There are people, things, and circumstances that make us resentful, stressed out, and upset. I’ve always been fairly good about limiting the complaining and acknowledging and cutting out the things that weigh me down. It’s why I journal almost every day, why I don’t watch violent television shows at night, why I deleted the majority of my apps on my iPhone (social media and email included) last month, and why I only run errands on Fridays. It helps free up my mental energy.
It’s not just about knowing when to say no. We can also say yes to things that we want more of. Like reaching out to or helping family, friends or people you love… and planning long weekends away.
Altucher says that one of the best exercises for keeping our mental muscles from atrophying (and there are many) is to write ideas down. “Every day I write down ideas. I write down so many ideas that it hurts my head to come up with one more. Then I try to write down five.” Ideas for a reality show, a children’s book, a business to pitch on shark tank, or an app – anything really.
Most ideas will be bad, but that’s not the point.

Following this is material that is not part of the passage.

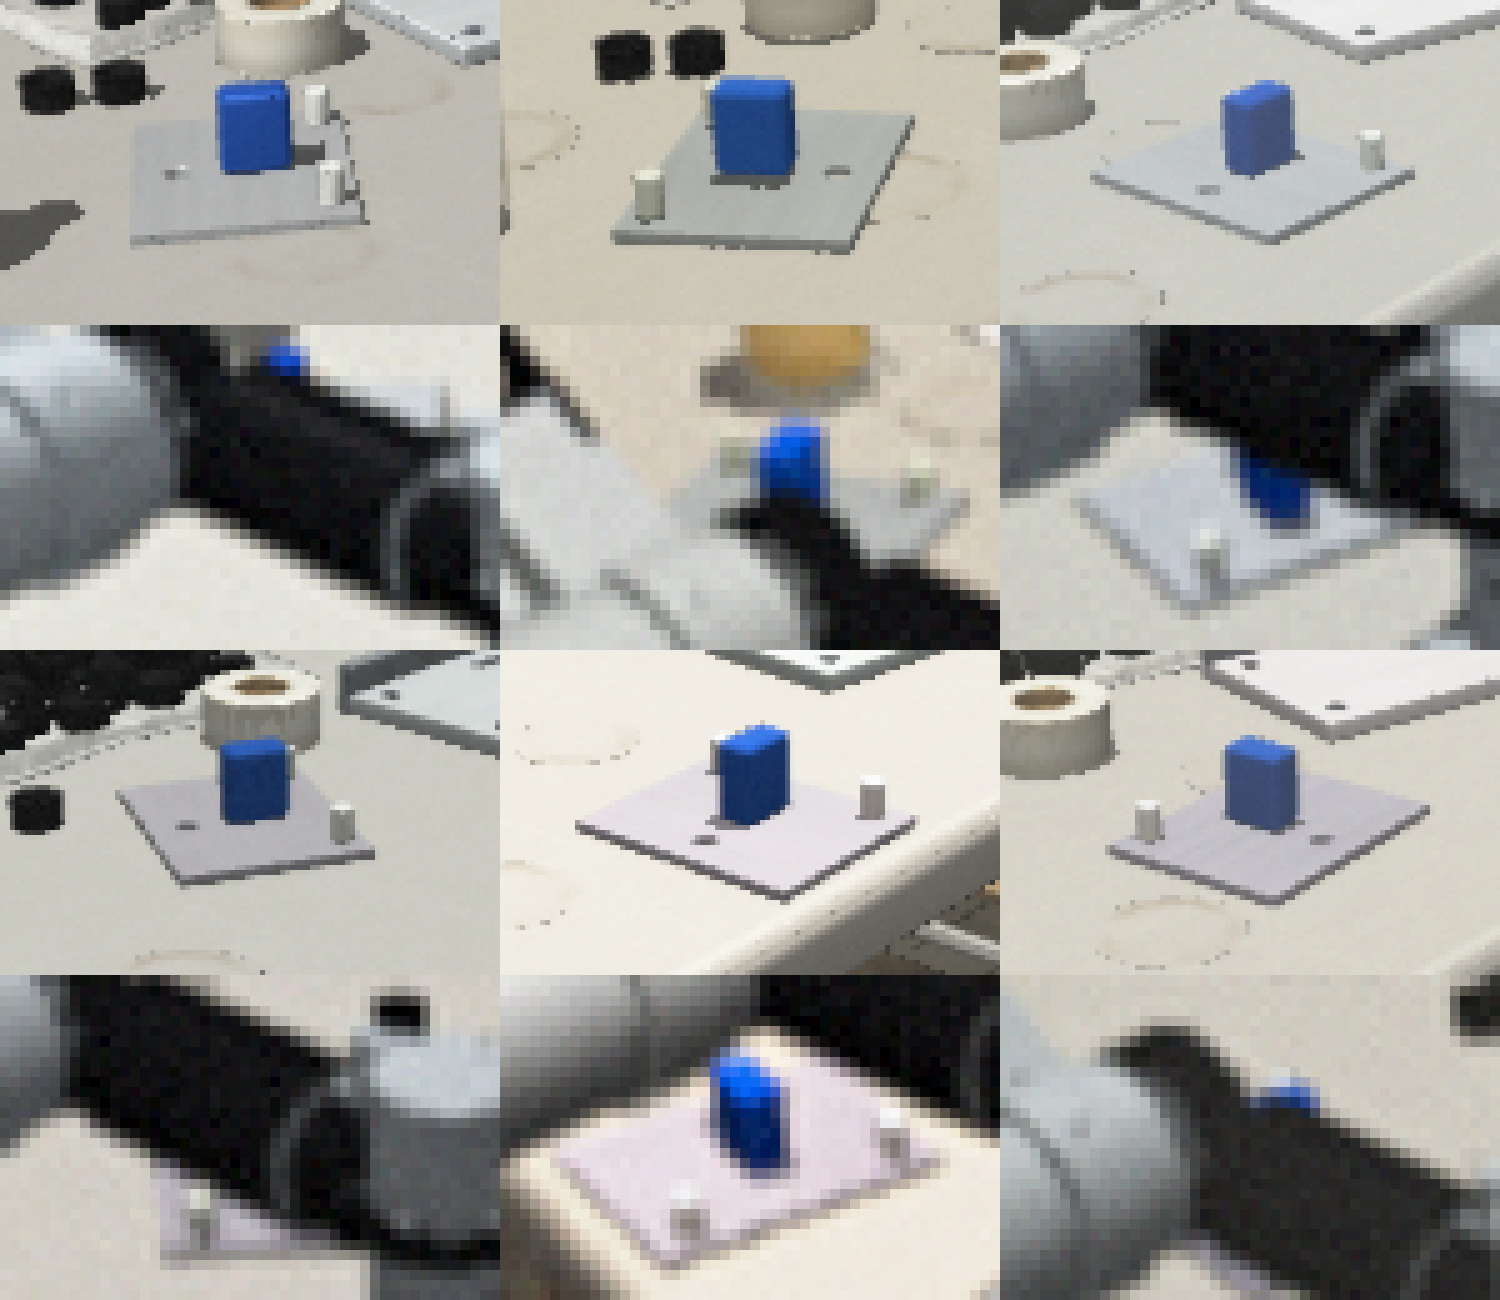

The point is that your mind becomes an idea machine – sharper, clearer, and more creative. You become curious about different things, and open to new ways of thinking.
This arm of the practice isn’t about God or religion, unless you want it to be. It’s about getting rid of the noise and being present and aware enough to enjoy the things around us so that we don’t spend so much time fixated on the past and worried about the future. This can come in the form of:
- Prayer / church
- Reading or listening to things that uplift and inspire you
Today I went to a barre class (physical). I brainstormed 20 headline ideas for this article (mental; I went with idea #16). I spent an hour decluttering my home (emotional), and I meditated for 5 minutes (spiritual).
I feel good knowing that I accomplished these things. It wasn’t hard to do, I just had to choose to do it. And that’s the tricky part – choosing to do these things every day.
I hope I can keep it up because it’s a hell of a lot easier to stay up than to get up!